Some medium-sized instances had come to similar conclusions; whispers of moving to PieFed and PyFedi were becoming louder. Intrigued, I began looking into the PieFed project. I started doing some research, dodging thinly-veiled threats from my VPN provider that I was responsible for slowing down their shared server and I Better Fix It Soon Or Else. After waiting more than two minutes for lemmy.fan to crank out a single page of content as the server load averages climbed into the high twenties, I made the heartbreaking decision that lemmy.fan, the real.lemmy.fan, needed to be put out to pasture, and right soon. A deadline was set, I put some more popular communities (double-digit user counts, baby!) to read-only or migrated them to the new PieFed.lemmy.fan instance, and started the countdown clock. Archive.org has a cache of it if you are interested.

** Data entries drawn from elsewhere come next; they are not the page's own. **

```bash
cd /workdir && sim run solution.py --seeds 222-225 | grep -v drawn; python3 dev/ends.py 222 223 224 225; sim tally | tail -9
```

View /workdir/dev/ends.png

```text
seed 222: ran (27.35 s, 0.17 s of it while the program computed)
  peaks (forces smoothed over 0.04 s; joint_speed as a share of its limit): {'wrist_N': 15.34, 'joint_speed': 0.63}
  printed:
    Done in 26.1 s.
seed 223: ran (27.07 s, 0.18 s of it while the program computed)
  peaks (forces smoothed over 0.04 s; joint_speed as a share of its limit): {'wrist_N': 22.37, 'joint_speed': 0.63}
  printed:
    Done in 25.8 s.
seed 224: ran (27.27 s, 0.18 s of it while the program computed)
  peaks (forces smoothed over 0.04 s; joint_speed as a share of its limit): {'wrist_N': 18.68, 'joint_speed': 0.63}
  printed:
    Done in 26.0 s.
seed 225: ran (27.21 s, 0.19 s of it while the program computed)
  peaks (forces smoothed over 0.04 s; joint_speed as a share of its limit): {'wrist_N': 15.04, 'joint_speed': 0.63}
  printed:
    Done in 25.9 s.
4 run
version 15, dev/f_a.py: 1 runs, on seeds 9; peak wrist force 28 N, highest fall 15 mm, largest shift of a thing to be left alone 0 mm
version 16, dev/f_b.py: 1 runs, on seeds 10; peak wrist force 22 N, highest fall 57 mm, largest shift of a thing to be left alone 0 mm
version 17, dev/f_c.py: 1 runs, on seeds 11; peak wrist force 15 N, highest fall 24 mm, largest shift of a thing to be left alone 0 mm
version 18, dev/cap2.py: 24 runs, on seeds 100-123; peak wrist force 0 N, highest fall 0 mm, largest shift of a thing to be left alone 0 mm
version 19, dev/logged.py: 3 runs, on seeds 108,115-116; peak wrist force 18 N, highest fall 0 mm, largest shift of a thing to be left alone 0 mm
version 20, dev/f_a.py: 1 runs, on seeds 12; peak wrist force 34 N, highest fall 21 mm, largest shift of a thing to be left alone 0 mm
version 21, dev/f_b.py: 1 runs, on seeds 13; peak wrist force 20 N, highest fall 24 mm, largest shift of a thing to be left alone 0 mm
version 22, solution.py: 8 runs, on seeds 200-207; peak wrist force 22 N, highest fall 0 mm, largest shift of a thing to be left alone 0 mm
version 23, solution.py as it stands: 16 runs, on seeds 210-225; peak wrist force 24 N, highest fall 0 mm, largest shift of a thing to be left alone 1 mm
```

Then, lemmy.fan had its stroke.
To be continued…
1 The original URL for the new PieFed instance I wanted to bring up was piefed.lemmy.fan. In the time between the plan to migrate and spin up PieFed Fan I purchased the piefed.fan domain. Because I have not yet worked much on PieFed after resuscitating lemmy.fan, I have not changed the federation URL in PieFed so the instance is not running yet. My goal is to have PieFed.fan up and running by the time part 2 of this post is published.